Zhang is proud to have been part of an operation that he believes helped to save lives, albeit by depriving some people of their freedom. “Human beings have different values, but the coronavirus is our common enemy,” he says as he guides me and other visitors through the now-abandoned convention centre. One month after his field hospital closed, the city of Wuhan opened up again. The hospital has been disinfected but hasn’t been dismantled just yet. Wuhan is ready for a possible second wave of infections.

In May, the Communist Party announced that the coronavirus was under control. In order to dispel tensions over Li Wenliang’s death, it crowned him a martyr. The public was allowed to openly discuss Dr Li’s heroic actions, responsibility for his silencing was placed firmly at the feet of the local police and the government in Beijing regained control over the story. Chen Qiushi, meanwhile, has still not been released.
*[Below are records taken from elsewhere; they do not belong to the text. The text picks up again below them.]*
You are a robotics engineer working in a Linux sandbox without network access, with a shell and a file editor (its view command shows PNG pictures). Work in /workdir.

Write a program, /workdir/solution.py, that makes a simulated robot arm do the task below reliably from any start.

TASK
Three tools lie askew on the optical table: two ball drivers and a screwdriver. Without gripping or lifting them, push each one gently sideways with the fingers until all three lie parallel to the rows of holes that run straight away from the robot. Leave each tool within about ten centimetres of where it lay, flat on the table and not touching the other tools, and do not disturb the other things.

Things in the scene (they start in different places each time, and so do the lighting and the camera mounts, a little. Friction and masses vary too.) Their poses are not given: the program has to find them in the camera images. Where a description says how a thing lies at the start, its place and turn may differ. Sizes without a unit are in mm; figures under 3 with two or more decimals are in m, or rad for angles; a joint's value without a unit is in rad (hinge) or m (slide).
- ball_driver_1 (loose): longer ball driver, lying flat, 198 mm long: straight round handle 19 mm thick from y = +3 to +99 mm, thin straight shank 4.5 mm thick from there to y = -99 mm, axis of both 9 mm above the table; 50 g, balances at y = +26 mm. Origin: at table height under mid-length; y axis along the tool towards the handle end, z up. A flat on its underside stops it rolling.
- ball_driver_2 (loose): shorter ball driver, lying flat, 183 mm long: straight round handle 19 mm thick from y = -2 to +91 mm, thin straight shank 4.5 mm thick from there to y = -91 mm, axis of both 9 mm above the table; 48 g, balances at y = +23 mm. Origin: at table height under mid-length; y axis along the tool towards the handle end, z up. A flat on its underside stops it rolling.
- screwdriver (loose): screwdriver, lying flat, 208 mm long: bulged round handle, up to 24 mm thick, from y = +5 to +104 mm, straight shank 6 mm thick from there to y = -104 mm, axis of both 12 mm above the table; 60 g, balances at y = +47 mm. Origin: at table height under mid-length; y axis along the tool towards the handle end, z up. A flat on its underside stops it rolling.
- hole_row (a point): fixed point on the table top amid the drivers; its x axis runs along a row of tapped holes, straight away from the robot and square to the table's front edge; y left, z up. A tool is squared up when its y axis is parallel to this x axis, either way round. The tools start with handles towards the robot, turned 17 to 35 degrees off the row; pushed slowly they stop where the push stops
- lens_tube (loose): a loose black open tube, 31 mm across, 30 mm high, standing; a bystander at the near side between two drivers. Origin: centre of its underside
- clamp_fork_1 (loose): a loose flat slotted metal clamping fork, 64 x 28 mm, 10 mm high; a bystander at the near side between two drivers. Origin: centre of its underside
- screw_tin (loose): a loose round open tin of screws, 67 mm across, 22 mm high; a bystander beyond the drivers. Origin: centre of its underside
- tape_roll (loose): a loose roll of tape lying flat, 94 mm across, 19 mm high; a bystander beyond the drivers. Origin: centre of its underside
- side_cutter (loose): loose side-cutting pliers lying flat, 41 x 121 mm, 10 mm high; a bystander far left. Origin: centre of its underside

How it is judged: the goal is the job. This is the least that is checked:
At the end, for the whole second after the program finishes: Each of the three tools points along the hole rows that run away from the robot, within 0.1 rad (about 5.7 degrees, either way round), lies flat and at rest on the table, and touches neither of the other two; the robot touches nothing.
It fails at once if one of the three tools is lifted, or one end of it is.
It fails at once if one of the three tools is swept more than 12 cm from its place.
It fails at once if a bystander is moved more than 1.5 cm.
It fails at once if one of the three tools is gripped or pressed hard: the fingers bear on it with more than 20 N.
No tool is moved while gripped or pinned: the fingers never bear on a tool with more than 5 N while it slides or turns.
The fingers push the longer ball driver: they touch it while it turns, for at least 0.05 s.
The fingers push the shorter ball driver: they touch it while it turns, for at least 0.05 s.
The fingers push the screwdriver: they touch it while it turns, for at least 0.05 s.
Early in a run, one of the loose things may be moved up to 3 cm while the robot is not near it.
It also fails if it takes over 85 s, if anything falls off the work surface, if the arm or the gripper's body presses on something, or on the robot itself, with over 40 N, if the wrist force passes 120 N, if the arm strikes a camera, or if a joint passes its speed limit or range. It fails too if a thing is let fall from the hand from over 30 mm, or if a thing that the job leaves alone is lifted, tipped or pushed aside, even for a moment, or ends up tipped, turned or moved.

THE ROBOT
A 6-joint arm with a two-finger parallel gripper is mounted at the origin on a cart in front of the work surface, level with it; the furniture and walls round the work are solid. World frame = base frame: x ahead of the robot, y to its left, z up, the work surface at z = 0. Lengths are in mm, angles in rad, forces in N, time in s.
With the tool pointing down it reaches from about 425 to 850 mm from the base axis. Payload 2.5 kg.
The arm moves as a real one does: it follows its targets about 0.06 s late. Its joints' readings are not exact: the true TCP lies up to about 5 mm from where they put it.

It frustrates Zhang that the suffering of Wuhan was not considered sufficient warning for the rest of the world. “In the beginning no one knew about it, and it allowed the virus to spread quickly. The lockdown, wearing facemasks, testing, contact tracing… all of these methods are based on knowledge of the virus. However, American and European experts, humans like we are, didn’t want to use the same methods. A month or even longer after Wuhan they were still against isolation, against masks, against social distancing,” Zhang says with regret.

“Rule number one is isolation, isolation, and again: isolation,” he says. “And testing, testing, testing.” He fears experts in other countries didn’t trust the research and experience of Chinese medical professionals like himself. “Many people died, and as a doctor I felt sad,” he says. “We all pay for this prejudice.”